Così, per adattarsi di volta in volta meglio al sovrano di turno, il siciliano ha imparato a non avere mai principi da seguire, bensì problemi da risolvere. Il siciliano non si lascia certo abbindolare da tante poesie: vuole che qualcuno risolva subito le sue innumerevoli grane, non importa chi e, soprattutto, come. Non ha voglia certo di sentire qualche candidato secchione con il suo bla bla bla sull’etica in politica e sul non parcheggiare nei posti riservati ai disabili quando ha problemi molto più grossi. Vogliamo parlare per esempio di quanti hanno bisogno di sistemare in qualche modo il marito della figlia che tra poco sgrava? O che non sanno come fare ad accatastare l’eliporto con centro benessere sbocciato improvvisamente sul tetto di casa?

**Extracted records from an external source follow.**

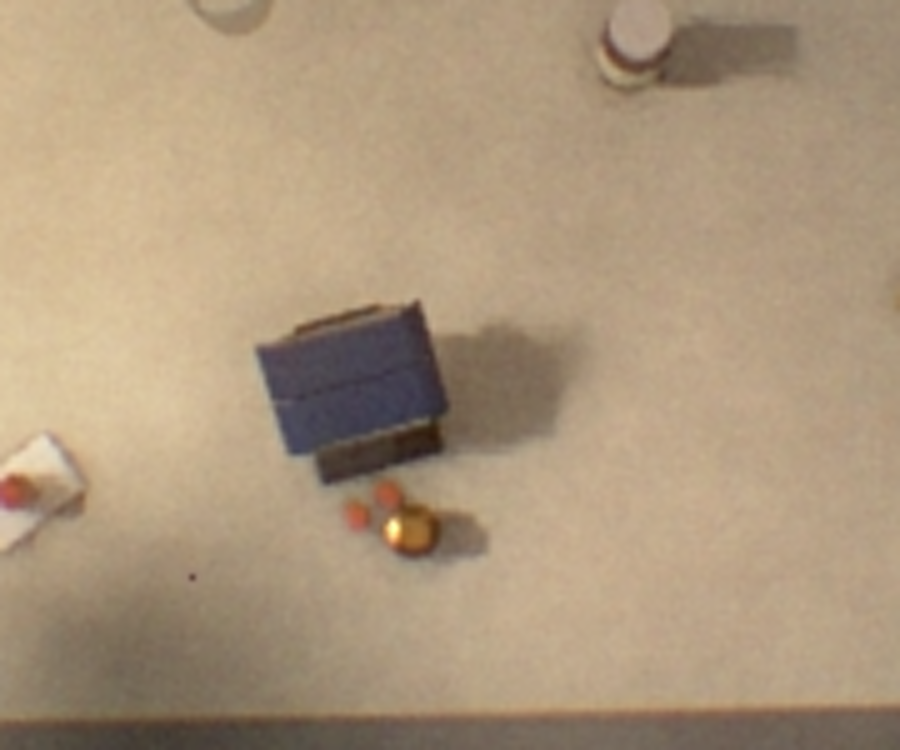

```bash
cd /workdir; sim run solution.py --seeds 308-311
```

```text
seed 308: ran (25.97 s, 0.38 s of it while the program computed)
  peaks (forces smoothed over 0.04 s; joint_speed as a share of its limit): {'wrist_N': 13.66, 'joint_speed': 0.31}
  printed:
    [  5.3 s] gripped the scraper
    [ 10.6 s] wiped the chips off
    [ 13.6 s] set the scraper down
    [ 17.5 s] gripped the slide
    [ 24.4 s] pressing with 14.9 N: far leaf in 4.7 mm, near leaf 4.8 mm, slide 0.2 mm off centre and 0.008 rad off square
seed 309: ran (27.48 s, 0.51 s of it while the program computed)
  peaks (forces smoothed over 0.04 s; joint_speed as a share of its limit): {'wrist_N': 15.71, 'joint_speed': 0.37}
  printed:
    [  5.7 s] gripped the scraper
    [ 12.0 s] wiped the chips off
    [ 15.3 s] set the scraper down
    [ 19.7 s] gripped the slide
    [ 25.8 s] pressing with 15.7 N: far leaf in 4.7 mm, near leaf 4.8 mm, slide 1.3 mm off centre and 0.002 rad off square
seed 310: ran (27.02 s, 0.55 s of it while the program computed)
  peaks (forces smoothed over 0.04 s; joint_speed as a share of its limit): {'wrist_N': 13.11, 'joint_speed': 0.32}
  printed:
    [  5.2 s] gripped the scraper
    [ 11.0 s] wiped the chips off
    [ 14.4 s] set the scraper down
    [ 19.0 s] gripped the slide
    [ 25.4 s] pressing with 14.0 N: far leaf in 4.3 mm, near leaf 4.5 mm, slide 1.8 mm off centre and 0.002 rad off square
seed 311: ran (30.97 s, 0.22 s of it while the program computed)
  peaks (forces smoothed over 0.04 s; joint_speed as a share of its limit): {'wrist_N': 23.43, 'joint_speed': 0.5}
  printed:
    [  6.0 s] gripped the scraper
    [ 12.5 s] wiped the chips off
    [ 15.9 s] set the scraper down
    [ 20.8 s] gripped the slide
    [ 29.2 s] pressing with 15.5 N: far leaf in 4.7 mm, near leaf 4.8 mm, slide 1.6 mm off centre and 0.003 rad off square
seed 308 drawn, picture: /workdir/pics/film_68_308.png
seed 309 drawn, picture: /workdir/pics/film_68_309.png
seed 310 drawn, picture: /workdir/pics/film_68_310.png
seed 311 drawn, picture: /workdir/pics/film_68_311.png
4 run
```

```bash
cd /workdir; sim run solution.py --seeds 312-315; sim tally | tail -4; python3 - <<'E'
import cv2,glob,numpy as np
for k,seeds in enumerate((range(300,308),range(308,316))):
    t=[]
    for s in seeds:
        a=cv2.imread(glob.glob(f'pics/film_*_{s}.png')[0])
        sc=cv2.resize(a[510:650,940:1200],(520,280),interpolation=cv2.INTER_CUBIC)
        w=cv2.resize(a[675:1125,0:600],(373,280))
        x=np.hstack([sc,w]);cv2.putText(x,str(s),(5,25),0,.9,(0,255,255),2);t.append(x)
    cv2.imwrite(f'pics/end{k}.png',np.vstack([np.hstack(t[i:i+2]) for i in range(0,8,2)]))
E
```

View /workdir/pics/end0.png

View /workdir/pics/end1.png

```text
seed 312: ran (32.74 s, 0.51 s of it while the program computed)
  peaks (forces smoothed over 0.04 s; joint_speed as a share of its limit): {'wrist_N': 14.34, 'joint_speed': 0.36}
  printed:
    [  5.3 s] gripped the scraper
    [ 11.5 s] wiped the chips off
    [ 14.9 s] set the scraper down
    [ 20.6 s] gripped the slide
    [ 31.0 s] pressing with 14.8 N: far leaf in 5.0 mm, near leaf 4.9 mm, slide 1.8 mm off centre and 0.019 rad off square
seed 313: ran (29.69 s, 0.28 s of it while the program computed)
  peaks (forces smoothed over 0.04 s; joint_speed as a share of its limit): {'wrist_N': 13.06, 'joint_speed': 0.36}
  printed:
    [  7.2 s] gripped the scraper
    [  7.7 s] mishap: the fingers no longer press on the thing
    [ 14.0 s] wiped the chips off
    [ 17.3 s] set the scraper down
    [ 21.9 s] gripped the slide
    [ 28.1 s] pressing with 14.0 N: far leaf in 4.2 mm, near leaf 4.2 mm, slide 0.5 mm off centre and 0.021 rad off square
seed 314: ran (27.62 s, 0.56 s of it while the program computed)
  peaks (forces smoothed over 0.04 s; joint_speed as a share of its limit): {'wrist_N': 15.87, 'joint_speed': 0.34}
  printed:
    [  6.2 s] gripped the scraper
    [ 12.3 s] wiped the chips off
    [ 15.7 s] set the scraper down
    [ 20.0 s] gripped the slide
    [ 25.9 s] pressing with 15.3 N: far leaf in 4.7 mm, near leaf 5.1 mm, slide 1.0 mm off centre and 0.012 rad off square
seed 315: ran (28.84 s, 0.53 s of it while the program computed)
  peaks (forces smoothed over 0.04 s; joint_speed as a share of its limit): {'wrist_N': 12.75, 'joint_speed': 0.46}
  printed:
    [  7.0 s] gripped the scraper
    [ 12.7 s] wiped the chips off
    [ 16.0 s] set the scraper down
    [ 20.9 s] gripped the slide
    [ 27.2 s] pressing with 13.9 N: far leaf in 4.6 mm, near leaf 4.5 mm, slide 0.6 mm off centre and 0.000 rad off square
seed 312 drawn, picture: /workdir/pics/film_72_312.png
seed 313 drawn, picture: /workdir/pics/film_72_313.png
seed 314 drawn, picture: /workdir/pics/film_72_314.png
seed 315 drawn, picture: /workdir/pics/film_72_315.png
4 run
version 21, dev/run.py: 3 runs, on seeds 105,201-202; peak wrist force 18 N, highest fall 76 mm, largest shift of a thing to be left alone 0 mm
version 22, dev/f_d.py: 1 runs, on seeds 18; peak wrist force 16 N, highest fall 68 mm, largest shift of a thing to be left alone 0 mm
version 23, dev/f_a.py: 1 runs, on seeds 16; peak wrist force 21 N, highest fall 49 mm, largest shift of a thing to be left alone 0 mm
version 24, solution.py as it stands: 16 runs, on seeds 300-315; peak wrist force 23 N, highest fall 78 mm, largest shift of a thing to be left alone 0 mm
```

Il siciliano lo sente subito quando dall’altra parte ha una persona pronta a infrangere tutti i limiti della prostituzione per farsi eleggere: si crea così una corrispondenza di amorosi interessi tra elettore ed eletto, un eterno rincorrersi alla ricerca l’uno dell’altro in nome del piacere reciproco, insomma un legame profondo e indissolubile che né il destino né il tempo possono scalfire, a parte l’intervento della Procura di Palermo. Non importa quindi se Salvini possa arrivare a twittare L’unica via è la pedofilia pur di raggranellare qualche decimale nei sondaggi, purché egli si ricordi che in Sicilia il voto è l’apostrofo rosa tra le parole lavoro e condono. Solo allora tutti, da Niscemi a Ficarazzi, saranno pronti a difendere la razza ariana fino all’ultimo sangue in suo nome.

E l’opposizione, mi chiederete? Ma sì, l’opposizione sociale e trasversale allo status quo, quella ispirata dall’esempio di Falcone, Borsellino, Chinnici, Pippo Fava… La quale si concretizza puntualmente nella candidatura di qualche soubrette della società civile come magistrati antimafia o scrittori antimafia che si scordano di cambiarsi la residenza, ovviamente nell’ambito di coalizioni di sicurissimo successo con partiti come Democrazia Anticattolica, o Unione dei Soviet Terroni, o meglio ancora Lista Musulmani Gay Di Colore.

Concludo con un consiglio da amica: caro Salvini, se vieni a fare campagna elettorale qui, o anche solo un compleanno, nei locali offre tutto il festeggiato. Te lo dico eh, per evitare che qualcuno si offenda o ti esploda la macchina a causa del tuo inimmaginabile suicidio.